Que el levantamiento, en su preparación y en sus maneras, tome la forma de un pronunciamiento, se debe, no a su esencia como tal, sino a una cuestión estructural: los golpistas utilizaron el medio que más a mano tenían y que mejor conocían por una mera cuestión de tradición histórico-militar. El objetivo, y esta es la diferencia fundamental respecto a los otros golpes de mano militares de la Historia Contemporánea de España, era claro: la eliminación física del adversario, la requisa de sus bienes, la demonización de sus ideologías, y la supresión, al fin, de su recuerdo.

2) Pero ¿a qué se debió esta actitud, cuáles eran los condicionantes que condujeron a los sublevados y a los sectores que les indujeron a sublevarsexi, a tomar unas medidas tan drásticas, a decidir la supresión de la mitad de los españoles que según sus consignas pretendían “salvar”? La historiografía franquista, y ahora la revisionista, siempre han justificado la sublevación alegando la inminencia de la revolución comunista, otorgándose así el papel de salvadores de la patria, de defensores de la Cruzada contra los rojos de la antiespaña.

Sin embargo, cualquier mirada seria a la situación sociopolítica de la Segunda República, evidencia que, aun existiendo una considerable inestabilidad política, y aún habiendo fuerzas políticas y sociales que reivindicaban la revolución, en España no había situación revolucionaria • La central anarcosindical, referente revolucionario español, se había venido mostrando inoperante en este sentido, y la temida FAI, aun más y esto lo manifiestan los reiterados fiascos que representaron las algaradas de 1932 y 1933. Sin embargo, cualquier tentativa revolucionaria que se diese en el Estado, y esto lo demostraron los hechos, por igual, en un fracaso rotundo (la declaración del Estat Català) por su ausencia, y en un éxito inicial (Asturias) por su presencia, tenía que pasar obligatoriamente por el concurso de la organización. • Los propios hechos de Asturias, la ineptitud y división de los dirigentes en una organización, antitéticamente a la CNT, fundamentada en presupuestos jerárquicos y cuadros de mando decisorios, como era el binomio PSOE-UGT, bastan para entender su incapacidad, (unida a su tradicional moderación -había llegado a colaborar activamente con la dictadura primorriverista-), para encabezar o desencadenar una ulterior revolución. • En cuanto al PCE, su condición de grupúsculo, que sólo alteraría durante el transcurso de la guerra mediante la inclusión en sus filas de sectores medios de la sociedad y del funcionariado descontentos con el curso que estaban tomando los acontecimientos en el sentido de avance hacia la revolución, habla por sí misma.

Entonces, ¿qué es lo que temían las capas sociales pudientes de la sociedad española?
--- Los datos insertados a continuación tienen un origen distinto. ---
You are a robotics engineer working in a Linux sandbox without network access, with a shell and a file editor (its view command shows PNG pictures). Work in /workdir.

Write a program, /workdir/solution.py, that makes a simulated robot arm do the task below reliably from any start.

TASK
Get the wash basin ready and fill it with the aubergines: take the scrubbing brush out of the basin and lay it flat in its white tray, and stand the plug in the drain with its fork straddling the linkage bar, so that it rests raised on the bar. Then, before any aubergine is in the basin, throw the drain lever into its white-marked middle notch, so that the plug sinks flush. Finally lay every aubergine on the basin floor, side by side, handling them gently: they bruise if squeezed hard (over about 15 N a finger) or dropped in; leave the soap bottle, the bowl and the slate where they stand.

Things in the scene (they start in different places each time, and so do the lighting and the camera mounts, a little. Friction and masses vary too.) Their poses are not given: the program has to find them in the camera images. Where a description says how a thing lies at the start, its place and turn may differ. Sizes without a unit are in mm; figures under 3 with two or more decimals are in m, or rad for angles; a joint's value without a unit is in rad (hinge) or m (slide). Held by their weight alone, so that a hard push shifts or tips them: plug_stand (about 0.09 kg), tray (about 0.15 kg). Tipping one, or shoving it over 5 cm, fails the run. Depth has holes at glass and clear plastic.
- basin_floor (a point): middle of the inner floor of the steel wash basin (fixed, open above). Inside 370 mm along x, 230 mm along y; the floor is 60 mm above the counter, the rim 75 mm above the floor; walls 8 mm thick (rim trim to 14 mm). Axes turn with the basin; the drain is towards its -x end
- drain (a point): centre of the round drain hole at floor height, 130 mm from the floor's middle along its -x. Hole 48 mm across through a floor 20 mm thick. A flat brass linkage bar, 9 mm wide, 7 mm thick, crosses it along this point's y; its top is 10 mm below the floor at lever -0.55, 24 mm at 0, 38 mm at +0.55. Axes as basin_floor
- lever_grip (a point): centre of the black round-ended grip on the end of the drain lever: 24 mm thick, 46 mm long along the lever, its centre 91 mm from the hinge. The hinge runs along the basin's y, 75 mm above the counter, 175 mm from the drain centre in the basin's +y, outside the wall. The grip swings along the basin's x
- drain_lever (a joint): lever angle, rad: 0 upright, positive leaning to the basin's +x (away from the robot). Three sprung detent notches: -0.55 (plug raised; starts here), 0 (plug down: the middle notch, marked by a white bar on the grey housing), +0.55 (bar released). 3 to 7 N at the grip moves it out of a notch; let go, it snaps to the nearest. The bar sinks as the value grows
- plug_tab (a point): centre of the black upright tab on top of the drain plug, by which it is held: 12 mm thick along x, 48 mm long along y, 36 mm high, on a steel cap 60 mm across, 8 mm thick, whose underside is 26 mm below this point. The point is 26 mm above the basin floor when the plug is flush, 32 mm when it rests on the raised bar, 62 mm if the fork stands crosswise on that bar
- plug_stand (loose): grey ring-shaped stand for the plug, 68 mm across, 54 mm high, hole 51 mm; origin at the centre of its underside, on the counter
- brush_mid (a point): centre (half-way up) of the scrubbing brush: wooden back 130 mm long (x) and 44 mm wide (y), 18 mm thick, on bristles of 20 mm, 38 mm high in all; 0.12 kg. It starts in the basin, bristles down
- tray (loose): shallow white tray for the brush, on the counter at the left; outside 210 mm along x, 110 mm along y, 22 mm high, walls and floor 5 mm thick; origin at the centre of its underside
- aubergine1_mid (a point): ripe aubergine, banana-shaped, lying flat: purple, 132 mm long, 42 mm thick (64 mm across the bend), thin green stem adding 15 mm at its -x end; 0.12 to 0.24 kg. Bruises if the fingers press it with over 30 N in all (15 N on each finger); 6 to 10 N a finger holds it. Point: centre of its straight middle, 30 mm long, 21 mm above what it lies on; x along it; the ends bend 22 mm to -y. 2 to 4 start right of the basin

La respuesta es clara, la cercenación que sus prerrogativas y privilegios iban sufriendo gracias, principalmente, a la capacidad reivindicativa, fundamentada en una increíble y portentosa solidaridad de clase y en una perseverancia sin tamices, de los anarquistas. La gimnasia revolucionaria propugnada por la FAI, junto al sindicalismo cabal e incorruptible de la CNT, iban socavando las bases de poderío social y económico de las oligarquías. A esto se sumaba el protagonismo político del espectro de izquierdas, desde IR al PSOExii, que bebiendo de una tradición liberal apostaba por la transformación gradual de las estructuras del país, y la no menos importante actuación sindical de UGT. Las conquistas de los trabajadores, el incremento de su fuerza, eran evidentes aun sin el peligro real de que se desencadenara una revolución.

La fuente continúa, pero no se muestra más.